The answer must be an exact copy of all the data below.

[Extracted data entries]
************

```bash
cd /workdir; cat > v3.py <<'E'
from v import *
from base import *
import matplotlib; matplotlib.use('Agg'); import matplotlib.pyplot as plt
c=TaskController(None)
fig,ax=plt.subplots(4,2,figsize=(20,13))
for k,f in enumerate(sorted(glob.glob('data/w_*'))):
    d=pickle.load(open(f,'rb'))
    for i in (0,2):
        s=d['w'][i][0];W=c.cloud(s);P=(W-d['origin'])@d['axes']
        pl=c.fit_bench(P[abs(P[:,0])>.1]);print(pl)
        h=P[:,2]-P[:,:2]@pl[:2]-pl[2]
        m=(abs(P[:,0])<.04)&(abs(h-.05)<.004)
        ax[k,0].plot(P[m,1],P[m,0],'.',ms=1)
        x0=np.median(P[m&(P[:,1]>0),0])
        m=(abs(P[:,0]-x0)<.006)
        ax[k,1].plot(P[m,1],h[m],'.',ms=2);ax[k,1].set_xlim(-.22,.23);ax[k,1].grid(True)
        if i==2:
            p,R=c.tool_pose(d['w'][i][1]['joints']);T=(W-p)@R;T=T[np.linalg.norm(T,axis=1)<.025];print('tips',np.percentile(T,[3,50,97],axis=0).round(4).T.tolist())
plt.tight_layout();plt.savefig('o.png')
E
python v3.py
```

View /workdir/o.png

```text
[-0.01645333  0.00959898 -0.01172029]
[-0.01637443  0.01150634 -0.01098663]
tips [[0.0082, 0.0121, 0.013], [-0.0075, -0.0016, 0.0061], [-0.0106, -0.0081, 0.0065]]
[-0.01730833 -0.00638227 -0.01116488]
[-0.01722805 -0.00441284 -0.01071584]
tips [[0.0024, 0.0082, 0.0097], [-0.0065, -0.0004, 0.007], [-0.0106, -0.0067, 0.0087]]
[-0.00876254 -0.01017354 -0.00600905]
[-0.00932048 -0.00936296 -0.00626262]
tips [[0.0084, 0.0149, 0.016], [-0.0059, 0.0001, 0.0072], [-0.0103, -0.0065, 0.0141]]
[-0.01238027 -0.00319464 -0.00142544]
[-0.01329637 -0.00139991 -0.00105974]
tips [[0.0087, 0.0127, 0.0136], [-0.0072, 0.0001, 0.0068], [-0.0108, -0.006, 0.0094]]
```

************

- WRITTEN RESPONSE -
```bash
cd /workdir; cat > v3.py <<'E'
from v import *
from base import *
import matplotlib; matplotlib.use('Agg'); import matplotlib.pyplot as plt
c=TaskController(None)
fig,ax=plt.subplots(4,2,figsize=(20,13))
for k,f in enumerate(sorted(glob.glob('data/w_*'))):
    d=pickle.load(open(f,'rb'))
    for i in (0,2):
        s=d['w'][i][0];W=c.cloud(s);P=(W-d['origin'])@d['axes']
        pl=c.fit_bench(P[abs(P[:,0])>.1]);print(pl)
        h=P[:,2]-P[:,:2]@pl[:2]-pl[2]
        m=(abs(P[:,0])<.04)&(abs(h-.05)<.004)
        ax[k,0].plot(P[m,1],P[m,0],'.',ms=1)
        x0=np.median(P[m&(P[:,1]>0),0])
        m=(abs(P[:,0]-x0)<.006)
        ax[k,1].plot(P[m,1],h[m],'.',ms=2);ax[k,1].set_xlim(-.22,.23);ax[k,1].grid(True)
        if i==2:
            p,R=c.tool_pose(d['w'][i][1]['joints']);T=(W-p)@R;T=T[np.linalg.norm(T,axis=1)<.025];print('tips',np.percentile(T,[3,50,97],axis=0).round(4).T.tolist())
plt.tight_layout();plt.savefig('o.png')
E
python v3.py
```

View /workdir/o.png

```text
[-0.01645333  0.00959898 -0.01172029]
[-0.01637443  0.01150634 -0.01098663]
tips [[0.0082, 0.0121, 0.013], [-0.0075, -0.0016, 0.0061], [-0.0106, -0.0081, 0.0065]]
[-0.01730833 -0.00638227 -0.01116488]
[-0.01722805 -0.00441284 -0.01071584]
tips [[0.0024, 0.0082, 0.0097], [-0.0065, -0.0004, 0.007], [-0.0106, -0.0067, 0.0087]]
[-0.00876254 -0.01017354 -0.00600905]
[-0.00932048 -0.00936296 -0.00626262]
tips [[0.0084, 0.0149, 0.016], [-0.0059, 0.0001, 0.0072], [-0.0103, -0.0065, 0.0141]]
[-0.01238027 -0.00319464 -0.00142544]
[-0.01329637 -0.00139991 -0.00105974]
tips [[0.0087, 0.0127, 0.0136], [-0.0072, 0.0001, 0.0068], [-0.0108, -0.006, 0.0094]]
```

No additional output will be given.